Хроники Раздолбая - Санаев Павел Владимирович (читать книги txt) 📗
— Да, я в это верю.
— Отлично! Правда, я говорил про Геракла. Сына бога Зевса и смертной женщины, который освободил из Аида Алкестиду, был предан своей женой, взошел на костер и вознесся на номенклатурный Олимп. Зевс и Геракл тоже были реальными персонажами? Тебе не кажется, что эти мифы собраны из одного конструктора? Только один миф остался в литературном наследии, а другой насадили мечом Римской империи и заставили в него слепо верить, чтобы держать баранов в повиновении, — вот и вся разница.
— Я ни у кого не в повиновении и не верю слепо. Я не был две тысячи лет назад в Иерусалиме и не видел тех событий своими глазами. Я верю, что было так, не потому, что прочитал об этом, а потому, что сегодня, когда с этим соприкасаюсь, то чувствую, что все это живое и влияет на жизнь.
— Что влияет?
— Евангелие.
— Кабзда вечеринке, — вздохнул Барсук. — Мороза пробило на умняк, можно расходиться.

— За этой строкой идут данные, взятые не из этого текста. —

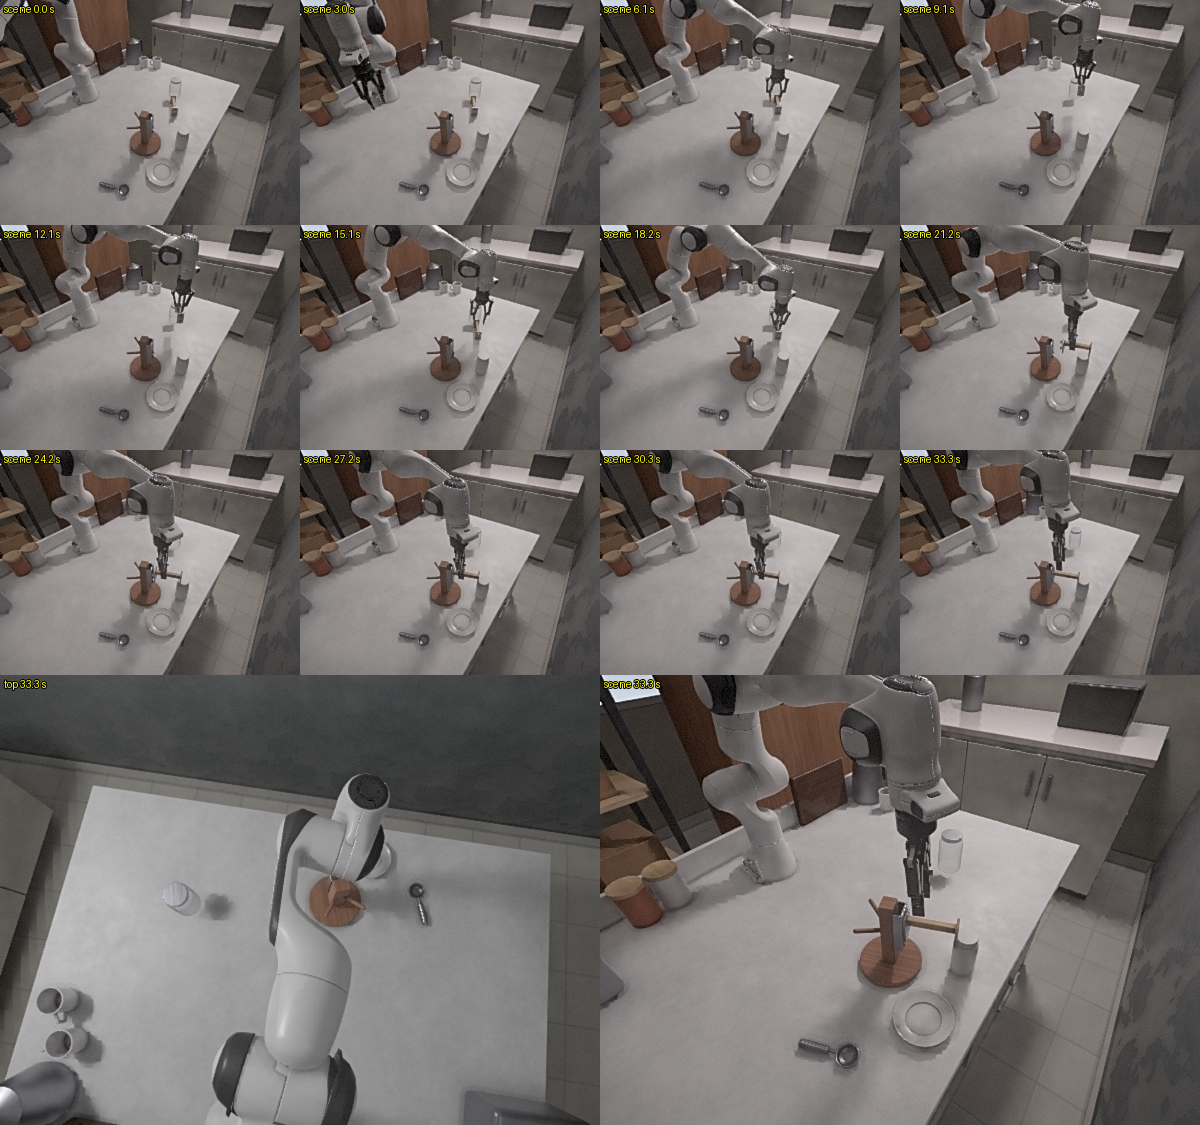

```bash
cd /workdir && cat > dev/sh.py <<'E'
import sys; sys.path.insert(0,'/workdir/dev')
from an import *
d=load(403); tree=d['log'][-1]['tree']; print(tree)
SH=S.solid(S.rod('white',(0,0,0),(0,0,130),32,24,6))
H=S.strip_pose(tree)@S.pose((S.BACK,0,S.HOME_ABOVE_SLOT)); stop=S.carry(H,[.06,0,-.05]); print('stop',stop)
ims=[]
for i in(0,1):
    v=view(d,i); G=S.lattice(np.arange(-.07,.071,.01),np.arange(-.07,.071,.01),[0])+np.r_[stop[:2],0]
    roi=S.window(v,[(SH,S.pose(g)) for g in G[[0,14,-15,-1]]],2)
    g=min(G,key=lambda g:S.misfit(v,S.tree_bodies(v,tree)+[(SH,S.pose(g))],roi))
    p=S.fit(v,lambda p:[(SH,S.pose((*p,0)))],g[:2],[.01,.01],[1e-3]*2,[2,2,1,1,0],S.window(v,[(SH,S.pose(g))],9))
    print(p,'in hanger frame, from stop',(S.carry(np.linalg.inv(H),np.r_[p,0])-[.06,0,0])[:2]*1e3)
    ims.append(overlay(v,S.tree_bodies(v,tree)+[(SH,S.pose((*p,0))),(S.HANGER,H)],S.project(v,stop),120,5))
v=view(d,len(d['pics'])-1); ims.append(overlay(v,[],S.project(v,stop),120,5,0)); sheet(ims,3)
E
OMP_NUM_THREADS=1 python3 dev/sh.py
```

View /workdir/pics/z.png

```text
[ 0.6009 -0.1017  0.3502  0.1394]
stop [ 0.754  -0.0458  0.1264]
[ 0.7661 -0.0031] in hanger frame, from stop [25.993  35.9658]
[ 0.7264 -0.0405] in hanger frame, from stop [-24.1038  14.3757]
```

— Барсук прав, — согласился Миша. — Все отдыхать хотят, Мартин, закроем тему.
— То есть ты отказываешься от шанса просветить заблудшую душу? — не унимался Мартин. — Вдруг, я — сомневающийся грешник, приведенный к тебе, чтобы услышать слова, которые исправят мою жизнь? А ты замыкаешься и стыдишься эти слова сказать. А как же: «Отец мой небесный постыдится тех, кто меня постыдился»?
— Я не стыжусь, просто, по-моему, это не всем интересно.

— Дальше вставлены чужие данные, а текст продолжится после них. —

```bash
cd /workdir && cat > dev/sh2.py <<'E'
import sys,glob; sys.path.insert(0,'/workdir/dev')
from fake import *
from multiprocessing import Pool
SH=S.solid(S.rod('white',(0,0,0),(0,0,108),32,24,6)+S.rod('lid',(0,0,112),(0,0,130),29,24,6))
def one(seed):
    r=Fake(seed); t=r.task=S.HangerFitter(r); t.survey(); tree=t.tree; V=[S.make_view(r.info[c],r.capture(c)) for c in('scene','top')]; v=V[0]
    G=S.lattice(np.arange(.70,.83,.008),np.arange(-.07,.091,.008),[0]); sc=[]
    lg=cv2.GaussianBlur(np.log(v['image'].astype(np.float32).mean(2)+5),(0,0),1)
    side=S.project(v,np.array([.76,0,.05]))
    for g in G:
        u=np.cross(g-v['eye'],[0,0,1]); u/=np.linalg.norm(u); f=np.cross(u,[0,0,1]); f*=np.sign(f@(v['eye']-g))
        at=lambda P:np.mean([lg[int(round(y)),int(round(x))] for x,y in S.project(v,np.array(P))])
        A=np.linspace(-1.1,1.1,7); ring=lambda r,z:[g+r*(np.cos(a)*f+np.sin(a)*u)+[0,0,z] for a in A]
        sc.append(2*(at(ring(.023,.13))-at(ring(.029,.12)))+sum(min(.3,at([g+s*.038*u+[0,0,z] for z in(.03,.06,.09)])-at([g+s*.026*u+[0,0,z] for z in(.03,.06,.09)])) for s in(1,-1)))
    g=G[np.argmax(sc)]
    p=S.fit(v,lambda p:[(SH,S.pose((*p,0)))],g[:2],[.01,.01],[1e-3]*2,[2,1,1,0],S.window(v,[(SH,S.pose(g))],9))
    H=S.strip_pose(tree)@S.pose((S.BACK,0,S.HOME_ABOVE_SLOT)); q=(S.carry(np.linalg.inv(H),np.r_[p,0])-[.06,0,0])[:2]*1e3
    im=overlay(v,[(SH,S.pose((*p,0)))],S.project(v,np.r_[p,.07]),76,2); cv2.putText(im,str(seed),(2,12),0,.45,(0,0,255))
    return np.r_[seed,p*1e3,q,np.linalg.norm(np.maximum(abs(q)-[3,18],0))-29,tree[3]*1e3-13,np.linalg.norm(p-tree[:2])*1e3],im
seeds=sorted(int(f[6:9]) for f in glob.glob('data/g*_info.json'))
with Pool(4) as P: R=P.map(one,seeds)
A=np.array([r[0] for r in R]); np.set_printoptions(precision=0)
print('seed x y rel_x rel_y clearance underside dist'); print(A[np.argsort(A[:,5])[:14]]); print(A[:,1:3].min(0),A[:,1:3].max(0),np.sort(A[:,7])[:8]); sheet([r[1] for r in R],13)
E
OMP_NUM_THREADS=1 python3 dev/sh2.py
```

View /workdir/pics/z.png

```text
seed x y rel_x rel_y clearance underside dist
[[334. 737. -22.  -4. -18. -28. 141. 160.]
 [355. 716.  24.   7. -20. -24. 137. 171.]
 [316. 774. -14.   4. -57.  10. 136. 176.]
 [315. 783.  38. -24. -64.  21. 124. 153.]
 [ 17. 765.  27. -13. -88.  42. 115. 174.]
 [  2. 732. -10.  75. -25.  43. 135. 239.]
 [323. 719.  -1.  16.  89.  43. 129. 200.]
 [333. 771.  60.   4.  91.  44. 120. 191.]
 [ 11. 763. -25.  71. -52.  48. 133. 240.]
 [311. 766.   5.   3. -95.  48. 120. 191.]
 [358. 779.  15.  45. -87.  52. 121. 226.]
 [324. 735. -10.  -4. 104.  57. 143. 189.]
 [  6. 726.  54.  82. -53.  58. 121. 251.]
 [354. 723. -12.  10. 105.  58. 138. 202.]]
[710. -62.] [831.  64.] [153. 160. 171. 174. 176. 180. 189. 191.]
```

— Мне очень интересно, — вмешался Раздолбай. Его изумляло, что Миша верит Библии, и он хотел найти какое-нибудь простое объяснение этой странности. Услышать, например, что Библия — хороший талисман и помогает играть концерты.
— Давайте встретимся втроем в Москве, я расскажу все, что знаю, — уклонялся Миша.
— А может быть, никакого «потом» не будет? Может быть, мне суждено дико погибнуть по дороге в Москву, и ты лишаешь мою душу последней возможности склониться в правильную сторону? Я не ерничаю. Я искренне хочу понять некоторые вещи, — настаивал Мартин.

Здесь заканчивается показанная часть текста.